До площади мы дошли быстро - школа стояла почти в центре городка. На середине площади стоял давешний ящик. Крышка его была откинута наполовину, и в свете единственного фонаря ясно видны были странные выемки в крышке, похожие на изломанный силуэт человека. Я хотел заговорить, спросить, но Николай Анатольевич опередил меня.
- Пожалуйста, сохраняйте спокойствие и не двигайтесь с места, что бы ни увидели. И молчите - потом я вам все объясню.
Я увидел, как хвостатые тащат мешок с кем-то внутри. Мешок изгибался и ругался знакомым голосом Верочки.

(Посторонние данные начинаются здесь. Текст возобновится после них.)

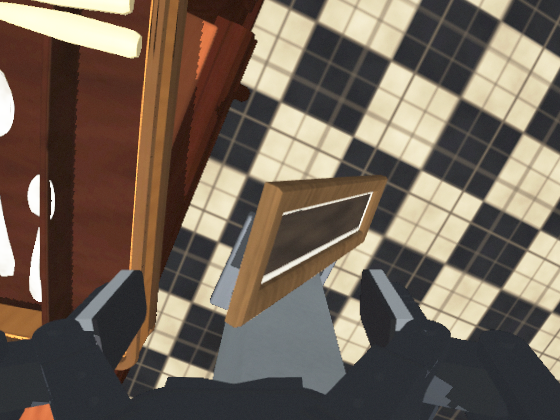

Я посмотрел на Николая Анатольевича вопросительно, но он только приложил палец к губам. Я ошарашенно смотрел ,будто загипнотизированный, как черти опустили мешок на брусчатку возле ящика. Верочку высвободили из мешка, и тут же стали засовывать в ящик. Она кричала и брыкалась, но хвостатые, казалось, были привычны к такому. Они пристегнули как-то ее руки и ноги, и закрыли крышкой. Тут же задвинули большой засов и разбежались. Верочка замолчала. Площадь опустела. Я хотел подойти к ящику, но учительудержал меня на месте неожиданно сильной, будто стальной рукой.
- Еще не время, погодите, - прошептал он. И, как будто в ответ его словам, из под крышки ящика вырвались потоки ярчайшего света, будто внутри взорвали световую гранату. Но не было никакого звука, и оттого зрелище показалось мне совершенно нереальным. Почти ничего не видя от светящихся пятен в глазах, я рванулся вперед, благо, Николай Анатольевич выпустил мою ркук. Подбежав к ящику, я с трудом отодвинул засов, ожидая со страхом увидеть там что угодно, ужасное, может быть. Но ящик был пуст, и только застегнутые кандалы напоминали о том, что здесь был прикован человек. Я обернулся. Учитель подошел, посмотрел, кивнул.
- Пойдемте, Алеша. У нас есть еще о чем поговорить сегодня. И пошел спокойно обратно, к школе.